TL;DR: Only 1 in 4 employees strongly believe their organization cares about their well-being. When people feel cared for, they’re more engaged, more loyal, and less stressed. As organizations face rising costs, shifting expectations, and growing burnout, the future of work depends on how well leaders build cultures of care.

You can feel it the moment you walk into a workplace that genuinely cares about its people.
Not the “look, we bought a meditation app” kind of caring — the real kind.
The kind that shows up in how teams treat each other, how leaders communicate, and how work actually gets done.
For years, organizations have understood the basics: supporting well-being leads to healthier people, stronger teams, and better business outcomes. That part hasn’t changed. What has changed is the way we think about well-being itself.
Employee wellness is no longer a side project. It’s becoming core business infrastructure. The systems, habits, and cultural norms that fuel performance.
But this shift isn’t happening in a vacuum.
Economic pressure, changing employee expectations, and rising healthcare costs are pushing organizations to rethink what meaningful support actually looks like. The result is a moment of real choice.
Heading into 2026, the question becomes:
Will well-being evolve into a true engine for growth and culture. Or continue to sit on the sidelines as an unrealized promise?
What is Organizational Care
Organizational care is simply the degree to which employees believe their company genuinely supports their well-being. It’s the difference between a workplace where people clock in… and a workplace where people come alive. When employees feel valued and supported, they bring more energy, creativity, and commitment to their work. In short, care fuels performance.
According to new research from WebMD Health Services’ Center for Research, only 25% of employees strongly agreet hat their organization cares about their well-being. Which is the lowest level since 2022.
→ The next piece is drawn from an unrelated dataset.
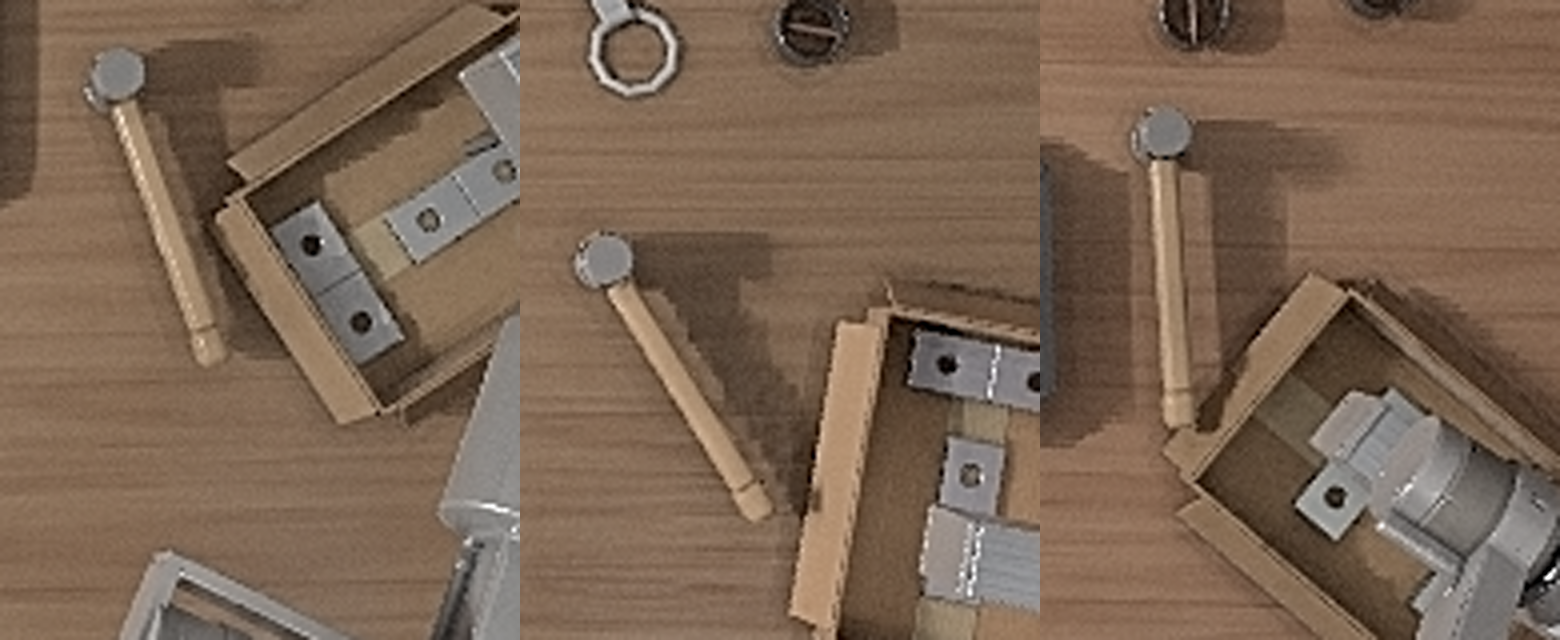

That means three out of four people don’t feel cared for at work, and that disconnect affects everything from morale to performance.
And here’s the powerful part: when employees do feel cared for, the impact is immediate. They’re 56% more engaged, 34% more likely to stay, 34% less likely to experience work-related stress, and 37% less likely to feel burned out. Care isn’t a “nice-to-have.” It’s a performance multiplier.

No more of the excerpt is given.